The  weekend began on Friday (Thursday in the United States) at the Adelaide Oval in North Adelaide, Australia, where 43-year-old Danny Green and 41-year-old Anthony Mundine renewed hostilities after an interlude of 10 years and 261 days. Green turned the tables on Mundine, avenging his 2006 defeat by majority decision in a match that wasn’t pretty but yet entertaining with the outcome seemingly in doubt until the very end.

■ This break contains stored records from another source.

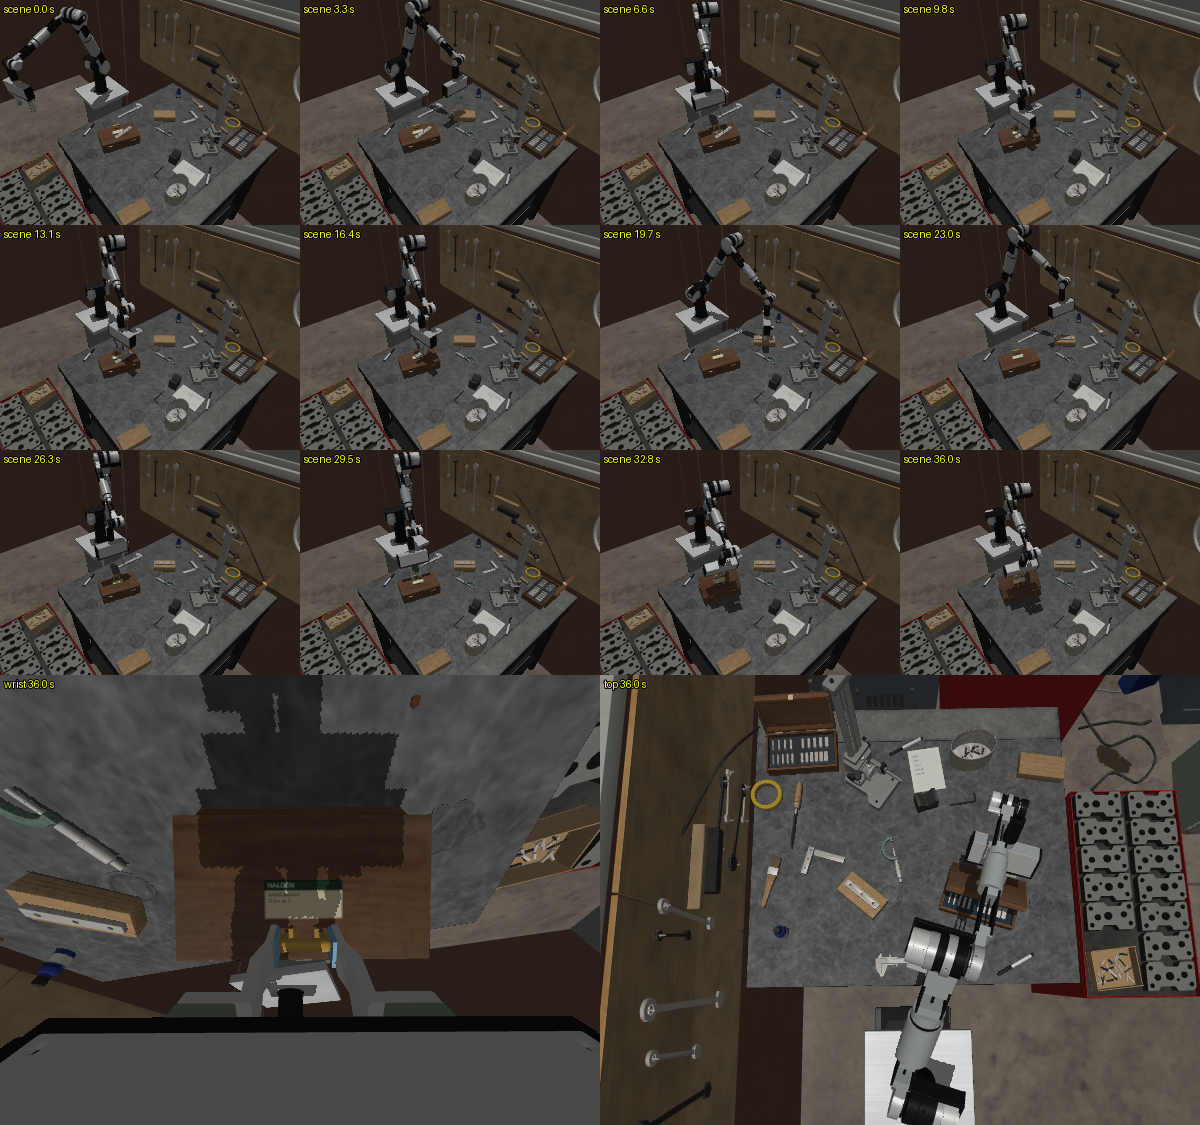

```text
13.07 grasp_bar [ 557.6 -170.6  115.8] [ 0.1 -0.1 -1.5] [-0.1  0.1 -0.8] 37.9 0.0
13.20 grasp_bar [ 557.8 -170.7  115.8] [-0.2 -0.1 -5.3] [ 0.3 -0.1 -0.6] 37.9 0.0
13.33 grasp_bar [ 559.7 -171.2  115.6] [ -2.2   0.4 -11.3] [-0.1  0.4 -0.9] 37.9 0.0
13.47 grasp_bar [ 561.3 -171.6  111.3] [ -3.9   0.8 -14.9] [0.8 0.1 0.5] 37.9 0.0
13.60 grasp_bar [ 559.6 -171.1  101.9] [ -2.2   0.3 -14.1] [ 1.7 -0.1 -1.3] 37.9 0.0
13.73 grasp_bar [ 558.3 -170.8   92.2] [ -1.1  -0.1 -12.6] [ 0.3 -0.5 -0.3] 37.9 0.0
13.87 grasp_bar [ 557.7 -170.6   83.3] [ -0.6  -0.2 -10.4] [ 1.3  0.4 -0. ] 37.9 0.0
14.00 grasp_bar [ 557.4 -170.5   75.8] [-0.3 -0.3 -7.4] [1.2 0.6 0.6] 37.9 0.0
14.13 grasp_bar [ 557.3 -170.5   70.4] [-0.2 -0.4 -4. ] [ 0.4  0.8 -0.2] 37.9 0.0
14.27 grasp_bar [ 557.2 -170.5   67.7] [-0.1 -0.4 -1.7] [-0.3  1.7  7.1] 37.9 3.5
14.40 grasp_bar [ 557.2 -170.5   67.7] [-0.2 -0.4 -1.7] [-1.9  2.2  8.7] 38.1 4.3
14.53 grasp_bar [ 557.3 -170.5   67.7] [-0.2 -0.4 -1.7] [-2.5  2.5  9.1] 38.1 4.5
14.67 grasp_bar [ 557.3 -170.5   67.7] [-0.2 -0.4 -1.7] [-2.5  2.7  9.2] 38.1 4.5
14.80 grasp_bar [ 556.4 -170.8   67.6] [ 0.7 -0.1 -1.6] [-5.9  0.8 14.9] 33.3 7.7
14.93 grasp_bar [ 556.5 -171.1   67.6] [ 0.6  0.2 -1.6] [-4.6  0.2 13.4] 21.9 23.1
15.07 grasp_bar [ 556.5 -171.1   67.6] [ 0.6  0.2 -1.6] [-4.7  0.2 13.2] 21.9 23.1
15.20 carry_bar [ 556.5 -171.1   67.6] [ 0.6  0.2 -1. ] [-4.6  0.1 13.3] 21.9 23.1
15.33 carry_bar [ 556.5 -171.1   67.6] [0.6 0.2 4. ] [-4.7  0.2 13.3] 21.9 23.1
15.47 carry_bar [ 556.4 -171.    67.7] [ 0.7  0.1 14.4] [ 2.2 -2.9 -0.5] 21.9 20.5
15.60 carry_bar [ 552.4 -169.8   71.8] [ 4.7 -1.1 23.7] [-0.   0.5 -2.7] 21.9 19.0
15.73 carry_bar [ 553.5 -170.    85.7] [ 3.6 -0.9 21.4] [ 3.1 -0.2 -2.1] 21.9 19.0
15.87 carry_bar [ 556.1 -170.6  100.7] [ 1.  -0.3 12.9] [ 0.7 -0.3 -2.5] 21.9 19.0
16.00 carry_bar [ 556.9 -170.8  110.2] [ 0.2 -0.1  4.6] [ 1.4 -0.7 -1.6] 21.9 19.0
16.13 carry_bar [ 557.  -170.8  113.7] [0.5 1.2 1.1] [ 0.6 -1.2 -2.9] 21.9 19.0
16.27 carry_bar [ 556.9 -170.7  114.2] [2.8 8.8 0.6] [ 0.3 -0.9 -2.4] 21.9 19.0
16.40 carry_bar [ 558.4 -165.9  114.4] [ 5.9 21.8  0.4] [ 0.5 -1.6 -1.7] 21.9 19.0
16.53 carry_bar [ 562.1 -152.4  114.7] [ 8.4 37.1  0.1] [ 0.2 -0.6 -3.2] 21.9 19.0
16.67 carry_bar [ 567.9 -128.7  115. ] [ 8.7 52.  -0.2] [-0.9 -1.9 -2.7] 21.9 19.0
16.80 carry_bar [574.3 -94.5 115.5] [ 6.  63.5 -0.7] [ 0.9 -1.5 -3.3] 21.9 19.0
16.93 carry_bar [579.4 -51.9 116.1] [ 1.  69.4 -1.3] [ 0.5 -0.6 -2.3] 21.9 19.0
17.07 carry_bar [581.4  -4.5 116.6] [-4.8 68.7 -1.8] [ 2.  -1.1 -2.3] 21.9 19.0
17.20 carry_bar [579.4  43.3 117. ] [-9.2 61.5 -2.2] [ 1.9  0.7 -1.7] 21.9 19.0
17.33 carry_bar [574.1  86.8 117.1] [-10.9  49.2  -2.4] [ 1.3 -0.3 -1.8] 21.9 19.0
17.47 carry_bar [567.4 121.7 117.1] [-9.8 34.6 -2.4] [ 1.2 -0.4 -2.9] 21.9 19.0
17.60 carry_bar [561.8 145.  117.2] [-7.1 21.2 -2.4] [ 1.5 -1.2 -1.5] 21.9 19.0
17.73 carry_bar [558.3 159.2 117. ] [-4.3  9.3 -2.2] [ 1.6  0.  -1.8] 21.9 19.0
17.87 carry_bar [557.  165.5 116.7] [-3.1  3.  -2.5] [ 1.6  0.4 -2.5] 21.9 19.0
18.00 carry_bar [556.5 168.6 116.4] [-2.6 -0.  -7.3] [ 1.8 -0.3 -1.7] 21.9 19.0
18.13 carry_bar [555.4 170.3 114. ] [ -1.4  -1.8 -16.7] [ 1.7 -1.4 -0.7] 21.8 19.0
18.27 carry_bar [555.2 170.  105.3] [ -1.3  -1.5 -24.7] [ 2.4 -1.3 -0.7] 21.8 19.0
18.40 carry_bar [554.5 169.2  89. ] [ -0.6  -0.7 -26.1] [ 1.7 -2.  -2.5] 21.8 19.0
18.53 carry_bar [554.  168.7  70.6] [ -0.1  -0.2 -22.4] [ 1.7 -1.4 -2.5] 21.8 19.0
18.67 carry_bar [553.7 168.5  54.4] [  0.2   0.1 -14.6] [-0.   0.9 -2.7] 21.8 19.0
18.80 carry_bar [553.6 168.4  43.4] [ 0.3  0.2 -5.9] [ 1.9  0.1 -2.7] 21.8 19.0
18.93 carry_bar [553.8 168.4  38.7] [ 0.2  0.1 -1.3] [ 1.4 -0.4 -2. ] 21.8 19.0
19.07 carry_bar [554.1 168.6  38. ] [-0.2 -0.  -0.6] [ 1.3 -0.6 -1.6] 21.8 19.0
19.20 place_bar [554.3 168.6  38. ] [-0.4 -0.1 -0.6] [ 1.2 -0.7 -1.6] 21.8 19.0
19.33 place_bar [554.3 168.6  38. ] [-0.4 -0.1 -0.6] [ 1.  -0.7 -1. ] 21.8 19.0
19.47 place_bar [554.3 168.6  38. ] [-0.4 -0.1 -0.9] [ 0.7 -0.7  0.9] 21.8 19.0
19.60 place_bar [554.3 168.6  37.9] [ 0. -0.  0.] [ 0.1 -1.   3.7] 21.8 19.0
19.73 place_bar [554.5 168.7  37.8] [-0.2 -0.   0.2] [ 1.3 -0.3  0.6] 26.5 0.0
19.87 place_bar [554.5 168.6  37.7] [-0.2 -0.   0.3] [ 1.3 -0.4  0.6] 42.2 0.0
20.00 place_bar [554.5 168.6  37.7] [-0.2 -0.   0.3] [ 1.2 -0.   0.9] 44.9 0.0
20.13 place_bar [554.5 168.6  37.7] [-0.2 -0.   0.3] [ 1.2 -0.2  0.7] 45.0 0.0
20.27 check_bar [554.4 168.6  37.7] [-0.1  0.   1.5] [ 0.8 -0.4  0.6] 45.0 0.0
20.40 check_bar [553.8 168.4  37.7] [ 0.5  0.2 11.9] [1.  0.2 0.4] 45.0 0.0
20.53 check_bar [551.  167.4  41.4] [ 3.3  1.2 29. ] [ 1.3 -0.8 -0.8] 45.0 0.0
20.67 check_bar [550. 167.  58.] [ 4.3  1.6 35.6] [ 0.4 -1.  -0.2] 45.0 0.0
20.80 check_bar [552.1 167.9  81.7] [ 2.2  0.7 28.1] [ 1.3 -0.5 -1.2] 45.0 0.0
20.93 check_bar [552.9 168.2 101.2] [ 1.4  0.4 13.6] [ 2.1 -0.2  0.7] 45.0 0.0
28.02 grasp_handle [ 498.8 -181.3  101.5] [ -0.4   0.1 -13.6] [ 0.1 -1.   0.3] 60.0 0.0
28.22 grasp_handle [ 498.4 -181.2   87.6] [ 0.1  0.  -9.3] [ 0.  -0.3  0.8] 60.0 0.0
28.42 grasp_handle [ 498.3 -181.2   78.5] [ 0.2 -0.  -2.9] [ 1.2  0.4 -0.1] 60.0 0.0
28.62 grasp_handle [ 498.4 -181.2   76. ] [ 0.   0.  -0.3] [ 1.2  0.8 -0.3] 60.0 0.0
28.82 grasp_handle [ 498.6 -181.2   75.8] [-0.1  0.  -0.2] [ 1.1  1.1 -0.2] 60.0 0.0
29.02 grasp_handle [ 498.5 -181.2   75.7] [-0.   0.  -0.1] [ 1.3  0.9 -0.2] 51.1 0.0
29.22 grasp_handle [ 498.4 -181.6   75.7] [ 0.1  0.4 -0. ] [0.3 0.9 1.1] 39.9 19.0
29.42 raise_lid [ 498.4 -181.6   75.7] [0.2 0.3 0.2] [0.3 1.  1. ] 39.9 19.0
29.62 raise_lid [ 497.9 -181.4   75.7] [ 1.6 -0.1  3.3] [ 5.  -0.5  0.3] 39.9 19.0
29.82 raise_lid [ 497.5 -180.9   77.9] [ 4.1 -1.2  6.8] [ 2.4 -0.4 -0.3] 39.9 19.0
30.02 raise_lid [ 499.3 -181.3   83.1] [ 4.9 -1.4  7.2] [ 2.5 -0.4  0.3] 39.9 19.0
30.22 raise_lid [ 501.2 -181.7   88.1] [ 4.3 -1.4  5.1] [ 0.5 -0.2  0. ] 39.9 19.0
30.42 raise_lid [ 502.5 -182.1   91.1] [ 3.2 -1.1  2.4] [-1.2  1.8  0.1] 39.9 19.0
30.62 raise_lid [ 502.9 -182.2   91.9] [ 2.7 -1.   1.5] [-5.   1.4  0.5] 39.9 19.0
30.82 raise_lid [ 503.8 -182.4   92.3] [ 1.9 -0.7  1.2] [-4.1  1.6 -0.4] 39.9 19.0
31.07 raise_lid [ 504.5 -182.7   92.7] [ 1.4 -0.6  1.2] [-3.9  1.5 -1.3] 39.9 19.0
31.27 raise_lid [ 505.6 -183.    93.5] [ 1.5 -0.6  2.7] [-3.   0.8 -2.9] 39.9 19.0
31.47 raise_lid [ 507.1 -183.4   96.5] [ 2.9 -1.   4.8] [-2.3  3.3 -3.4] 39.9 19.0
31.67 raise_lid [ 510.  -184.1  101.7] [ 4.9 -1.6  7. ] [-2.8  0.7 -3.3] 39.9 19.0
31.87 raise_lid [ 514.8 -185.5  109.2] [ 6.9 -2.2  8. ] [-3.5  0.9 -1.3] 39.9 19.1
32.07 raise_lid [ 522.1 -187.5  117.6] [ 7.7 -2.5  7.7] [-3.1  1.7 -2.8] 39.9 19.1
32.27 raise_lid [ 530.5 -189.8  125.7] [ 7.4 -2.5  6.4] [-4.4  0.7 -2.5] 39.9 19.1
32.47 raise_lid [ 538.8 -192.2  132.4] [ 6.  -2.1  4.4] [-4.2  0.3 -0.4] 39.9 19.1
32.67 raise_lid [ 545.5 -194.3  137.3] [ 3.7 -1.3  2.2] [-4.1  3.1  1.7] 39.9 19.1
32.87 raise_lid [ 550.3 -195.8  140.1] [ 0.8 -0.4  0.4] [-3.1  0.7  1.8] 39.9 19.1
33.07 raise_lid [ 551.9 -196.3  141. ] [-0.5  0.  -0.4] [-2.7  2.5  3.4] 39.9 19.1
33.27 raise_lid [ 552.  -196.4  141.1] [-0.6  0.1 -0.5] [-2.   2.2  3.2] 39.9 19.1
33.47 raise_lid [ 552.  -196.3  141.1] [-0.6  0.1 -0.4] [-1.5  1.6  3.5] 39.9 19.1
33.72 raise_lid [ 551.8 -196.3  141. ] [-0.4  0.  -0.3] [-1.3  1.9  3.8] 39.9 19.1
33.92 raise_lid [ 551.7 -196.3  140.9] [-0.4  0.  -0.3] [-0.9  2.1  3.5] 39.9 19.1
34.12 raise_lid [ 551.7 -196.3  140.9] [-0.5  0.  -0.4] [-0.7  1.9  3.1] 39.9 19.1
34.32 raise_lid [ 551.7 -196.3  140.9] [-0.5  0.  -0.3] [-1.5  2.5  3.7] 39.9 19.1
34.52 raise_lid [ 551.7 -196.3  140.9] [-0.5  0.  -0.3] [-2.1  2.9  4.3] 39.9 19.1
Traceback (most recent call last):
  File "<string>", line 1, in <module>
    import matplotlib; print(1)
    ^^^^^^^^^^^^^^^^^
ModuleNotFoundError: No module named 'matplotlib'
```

Mundine accepted the decision graciously until he had time to think about it. “I whipped his arse,” he said the next day while threatening to lodge an appeal to have the decision overturned. He had many sympathizers. Daily Telegraph correspondent Nick Compton, who scored the bout 95-93 for Mundine, called the decision outrageous. His ire was directed at veteran Honolulu arbiter Hubert Minn who had it 98-90 for Green, a score that in Compton’s words defied belief. But as for a rubber match, Compton hopes not. Green and Mundine “looked old and fought old because they are old,” he said.

The bout between the former world champions was front page news in Australia. On the undercard, the Moloney twins, Andrew, a bantamweight, and Jason, a super bantamweight, continued their winning ways at the expense of Filipino opponents. Andrew Moloney scored an 8-round unanimous decision over Renoel Pael. Jason Maloney won his 8-round bout by UD over Marco Demecillo. The identical twins sport identical 12-0 marks.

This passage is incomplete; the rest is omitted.